Listening to the recording of a gig you didn’t attend is an odd experience. If the record doesn’t work for you, you find yourself wondering if you’re missing something those present would have experienced. If you enjoy it, you’re liable to feel sad that you missed the gig in question.

Either way, live albums are inherently a sort of failure.

In trying to recreate and capture the live experience, they reveal the impossibility of that task. The range of senses through which you experience a concert is reduced to one, like a three-dimension picture being crudely rendered down to two. The sound of a crowd can’t replicate a crowd.

It Won’t Be Like This All the Time Live falls firmly into the second of the categories mentioned above. But its very quality also acts as a barrier of sorts. You will love this record (if you have any sense), but also wish that you were watching them live in concert. Listening to the album during lockdown only heightened this for me. The chorus of audience cheers that rises before the band emerge at the beginning of this recording brought on a Proustian rush that almost reduced me to tears (actual tears came later in the listening). It was like someone saying this is what we used to be able to enjoy. Of all the ways we have been affected by lockdown, the inability to attend gigs is low down the list of severity. But music hits you on an emotional level and trying to respond objectively and retain perspective is perhaps an impossible task.

Despite spending two paragraphs outlining the inherent flaws of the live album format, I can happily say though that this does as good a job as an album can do of capturing the live experience.

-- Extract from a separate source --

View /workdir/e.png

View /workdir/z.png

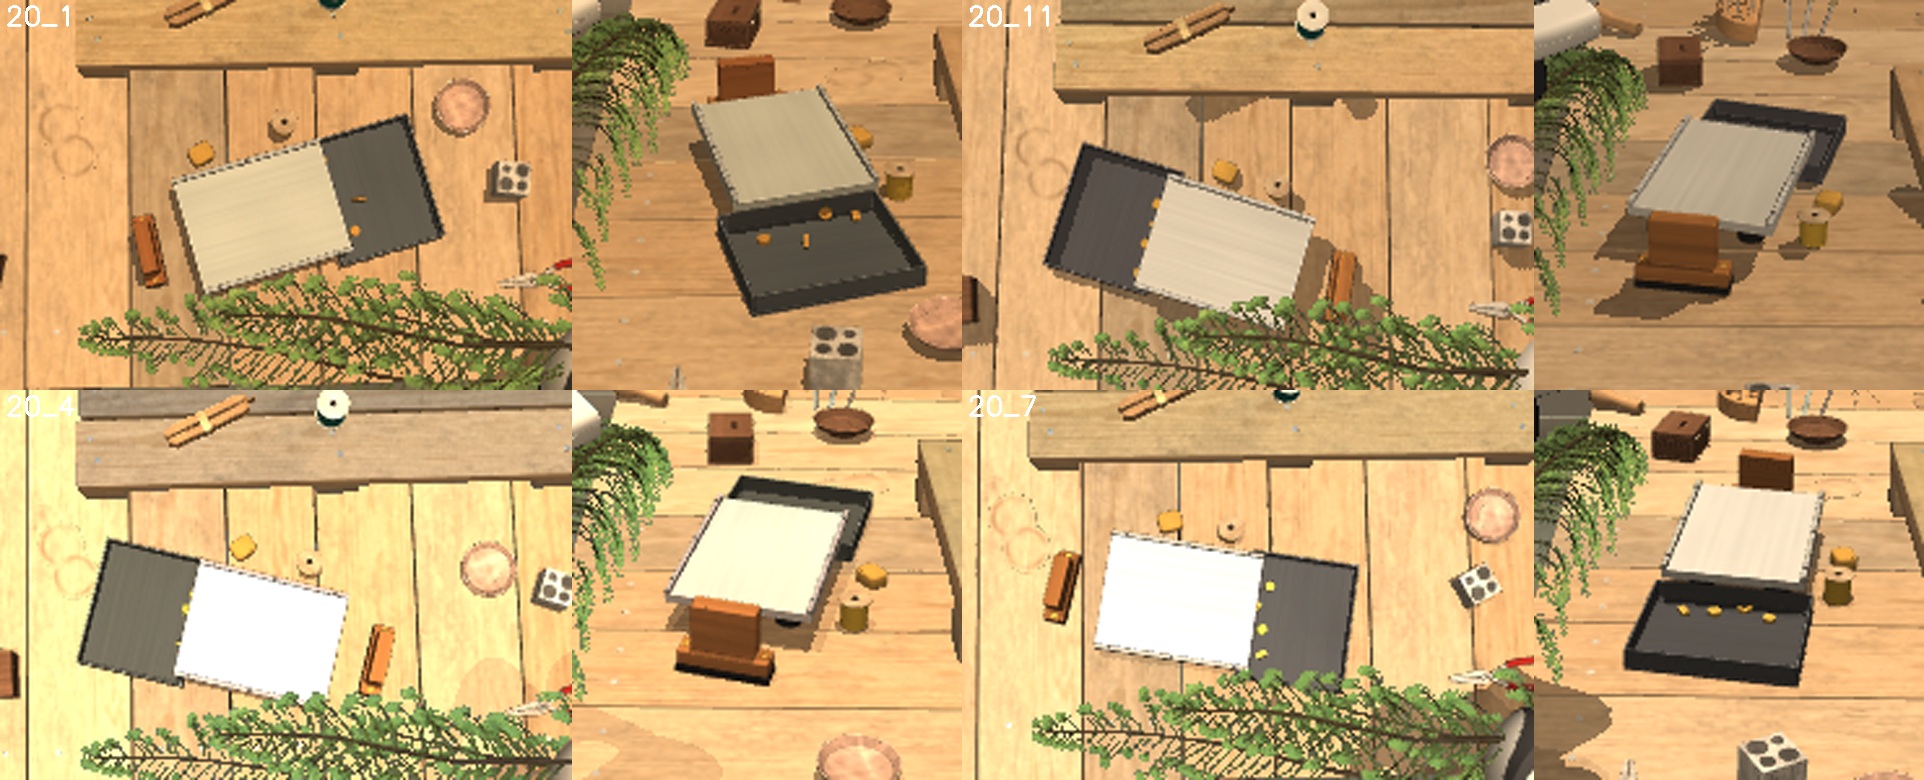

It is full of the contradictions that make the band so brilliant – muscular but delicate, atmospheric but also intimate, rich but raw.

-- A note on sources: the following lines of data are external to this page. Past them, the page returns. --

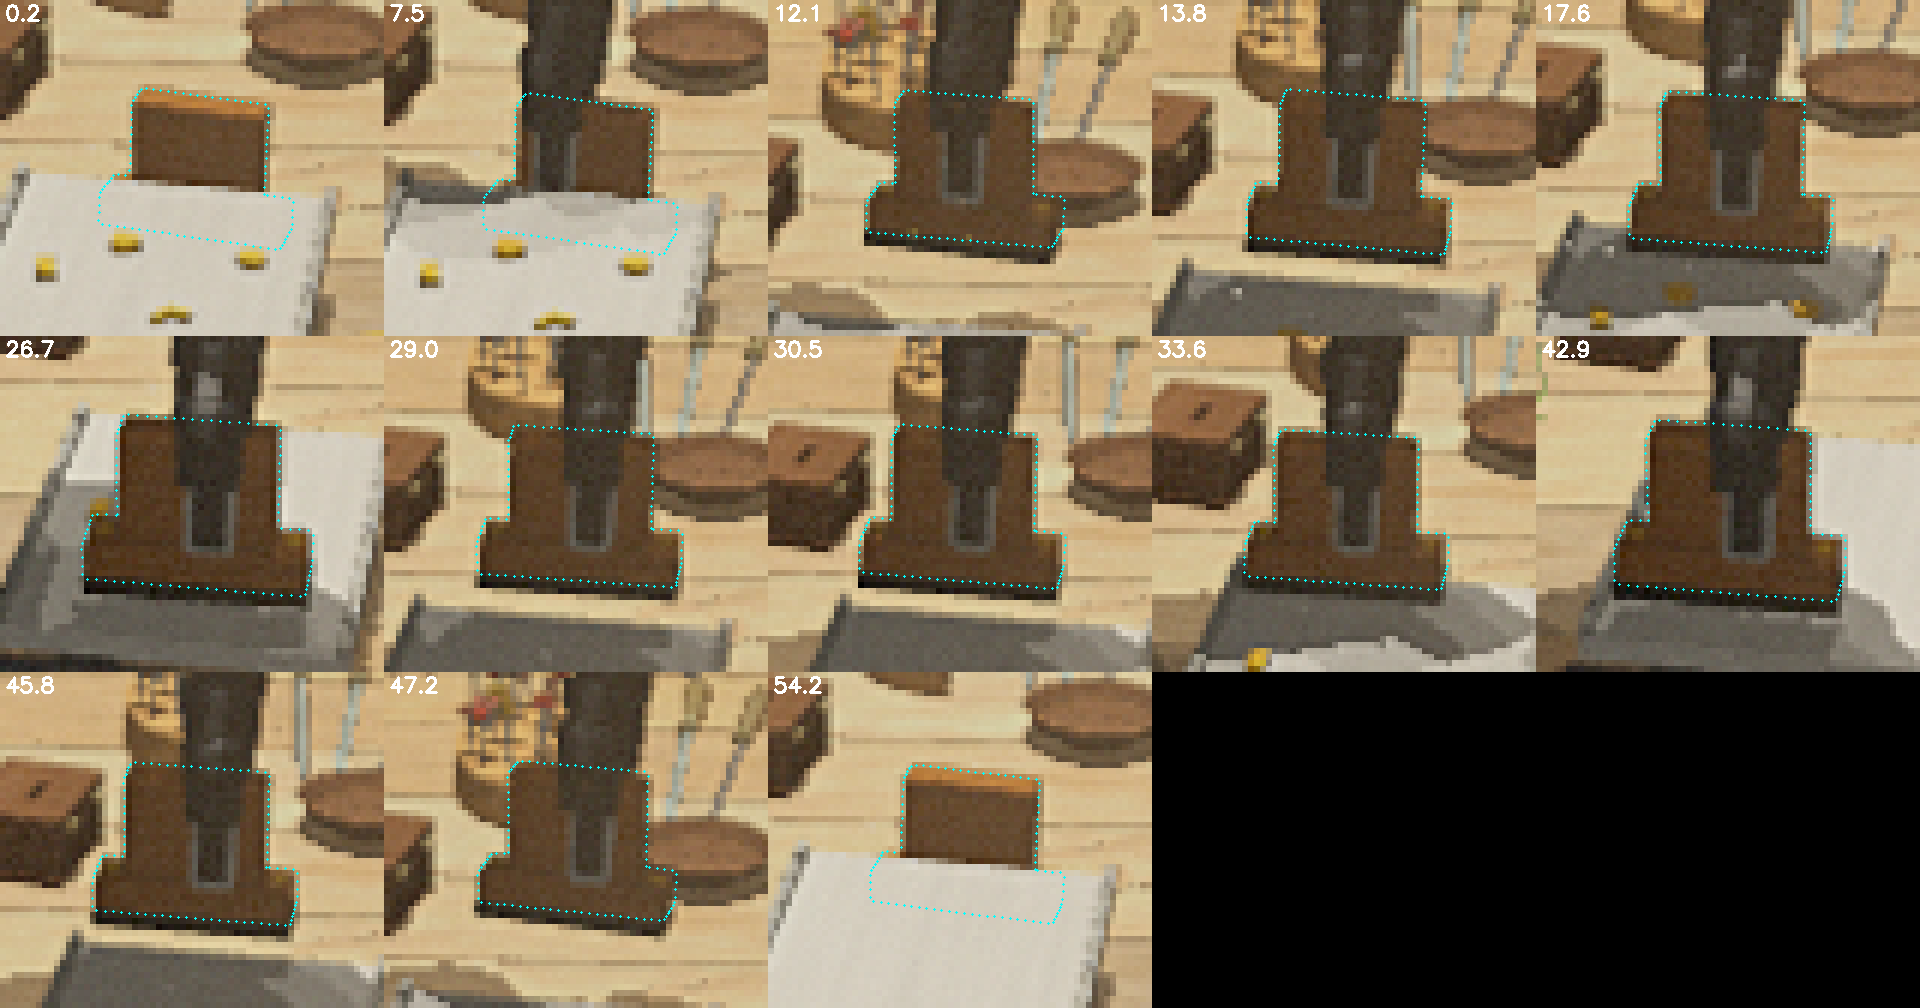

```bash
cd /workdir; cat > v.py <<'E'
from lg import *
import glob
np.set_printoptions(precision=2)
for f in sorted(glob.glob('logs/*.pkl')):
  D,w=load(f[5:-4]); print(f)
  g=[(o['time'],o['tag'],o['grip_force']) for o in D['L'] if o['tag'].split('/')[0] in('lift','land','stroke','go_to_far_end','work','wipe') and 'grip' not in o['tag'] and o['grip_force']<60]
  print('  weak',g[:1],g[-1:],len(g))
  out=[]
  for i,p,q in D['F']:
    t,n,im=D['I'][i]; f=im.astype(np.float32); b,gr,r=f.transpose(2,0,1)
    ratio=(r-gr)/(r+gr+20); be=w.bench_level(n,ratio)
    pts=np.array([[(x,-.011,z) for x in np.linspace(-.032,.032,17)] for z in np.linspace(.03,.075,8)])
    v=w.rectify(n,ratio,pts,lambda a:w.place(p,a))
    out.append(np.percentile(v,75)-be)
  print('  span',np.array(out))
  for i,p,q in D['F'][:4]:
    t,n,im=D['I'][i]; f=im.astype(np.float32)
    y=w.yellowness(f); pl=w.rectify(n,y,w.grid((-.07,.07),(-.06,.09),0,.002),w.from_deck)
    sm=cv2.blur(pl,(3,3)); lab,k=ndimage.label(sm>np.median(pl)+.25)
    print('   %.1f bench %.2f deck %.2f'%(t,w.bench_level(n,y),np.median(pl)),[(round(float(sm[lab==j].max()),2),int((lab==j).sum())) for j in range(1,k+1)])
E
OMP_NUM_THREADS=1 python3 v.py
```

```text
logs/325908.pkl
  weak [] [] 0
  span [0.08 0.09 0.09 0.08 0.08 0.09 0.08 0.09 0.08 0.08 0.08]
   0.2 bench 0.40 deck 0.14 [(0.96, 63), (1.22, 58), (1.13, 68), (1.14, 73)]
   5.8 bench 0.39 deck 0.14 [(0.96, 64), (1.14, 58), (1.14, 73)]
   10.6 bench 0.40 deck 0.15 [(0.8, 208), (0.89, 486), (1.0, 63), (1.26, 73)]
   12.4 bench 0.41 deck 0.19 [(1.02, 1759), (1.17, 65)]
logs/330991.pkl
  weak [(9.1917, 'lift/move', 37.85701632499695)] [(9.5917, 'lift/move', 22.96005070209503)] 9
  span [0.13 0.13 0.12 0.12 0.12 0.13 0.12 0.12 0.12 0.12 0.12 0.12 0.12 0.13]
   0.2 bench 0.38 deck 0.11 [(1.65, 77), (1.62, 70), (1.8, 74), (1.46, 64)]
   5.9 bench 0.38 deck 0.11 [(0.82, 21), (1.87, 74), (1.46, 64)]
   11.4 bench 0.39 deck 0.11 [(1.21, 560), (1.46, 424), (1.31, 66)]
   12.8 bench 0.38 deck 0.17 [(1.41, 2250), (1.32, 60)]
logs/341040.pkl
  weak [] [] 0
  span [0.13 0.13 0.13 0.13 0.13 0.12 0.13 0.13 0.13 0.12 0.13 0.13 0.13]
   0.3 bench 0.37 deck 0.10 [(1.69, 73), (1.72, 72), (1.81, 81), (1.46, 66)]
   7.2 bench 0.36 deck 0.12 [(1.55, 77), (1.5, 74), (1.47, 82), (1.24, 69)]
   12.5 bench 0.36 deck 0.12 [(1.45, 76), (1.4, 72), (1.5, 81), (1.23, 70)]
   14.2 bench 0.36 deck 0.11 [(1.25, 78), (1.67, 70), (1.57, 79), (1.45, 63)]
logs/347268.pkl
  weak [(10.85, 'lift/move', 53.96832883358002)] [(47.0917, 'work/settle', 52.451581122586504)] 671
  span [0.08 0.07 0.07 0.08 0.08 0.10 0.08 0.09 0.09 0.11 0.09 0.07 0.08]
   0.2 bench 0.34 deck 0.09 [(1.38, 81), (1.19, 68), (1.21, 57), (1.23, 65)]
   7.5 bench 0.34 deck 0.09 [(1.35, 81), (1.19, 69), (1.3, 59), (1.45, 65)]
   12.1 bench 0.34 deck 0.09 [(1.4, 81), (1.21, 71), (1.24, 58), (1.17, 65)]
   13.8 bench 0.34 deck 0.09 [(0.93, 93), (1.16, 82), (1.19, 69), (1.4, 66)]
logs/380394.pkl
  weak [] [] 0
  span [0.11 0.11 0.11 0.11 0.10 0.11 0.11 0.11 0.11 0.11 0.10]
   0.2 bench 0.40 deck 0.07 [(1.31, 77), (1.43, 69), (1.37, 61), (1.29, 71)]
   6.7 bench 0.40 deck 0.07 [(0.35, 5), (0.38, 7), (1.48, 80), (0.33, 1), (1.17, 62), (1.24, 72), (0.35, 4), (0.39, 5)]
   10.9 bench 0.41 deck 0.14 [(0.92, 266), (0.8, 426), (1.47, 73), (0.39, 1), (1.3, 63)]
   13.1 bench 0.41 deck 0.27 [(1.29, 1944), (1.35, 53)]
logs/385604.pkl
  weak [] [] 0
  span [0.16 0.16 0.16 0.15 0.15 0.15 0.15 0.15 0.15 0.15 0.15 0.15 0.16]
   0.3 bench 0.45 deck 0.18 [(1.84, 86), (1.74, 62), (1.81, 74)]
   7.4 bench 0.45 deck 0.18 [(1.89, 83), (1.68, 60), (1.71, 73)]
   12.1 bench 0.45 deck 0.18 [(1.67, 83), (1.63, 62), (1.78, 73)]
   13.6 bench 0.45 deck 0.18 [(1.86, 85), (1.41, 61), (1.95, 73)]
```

The thundering drums, distorted guitars, atmospheric synths and subterranean bass lines fill the recordings. It feels like they have even more space to breathe here than on the  studio recordings – you can almost feel the sound filling the rooms theses gigs were recorded in. As on their other records, they blend elements of shoegaze, post-punk, noise and indie to thrilling effect. Tying it all together, as usual, is James Graham’s voice. It can be delicate, almost whispering, when he wants it to be – particularly in the early stages of their devastating cover of Frightened Rabbit’s ‘Keep Yourself Warm’. Elsewhere he howls plaintively, pushing it to its limits. It is the band’s emotional lynchpin, and this is particularly the case in the rawness and immediacy of the live setting.

The career-spanning setlist makes a compelling argument for their song writing being of as high a standard as their performance. Newer tracks like ‘Videograms’ sit comfortably aside older cuts like ‘And She Would Darken the Memory’. A powerful blend of visceral imagery, unanswered questions and barely contained emotions runs through all of these songs. They are never repetitive though – fresh material is wrought from familiar ground. It’s hard to know how the band will be looked back on 20 years from now, but if there’s any justice they will be revered as one of the finest of this generation.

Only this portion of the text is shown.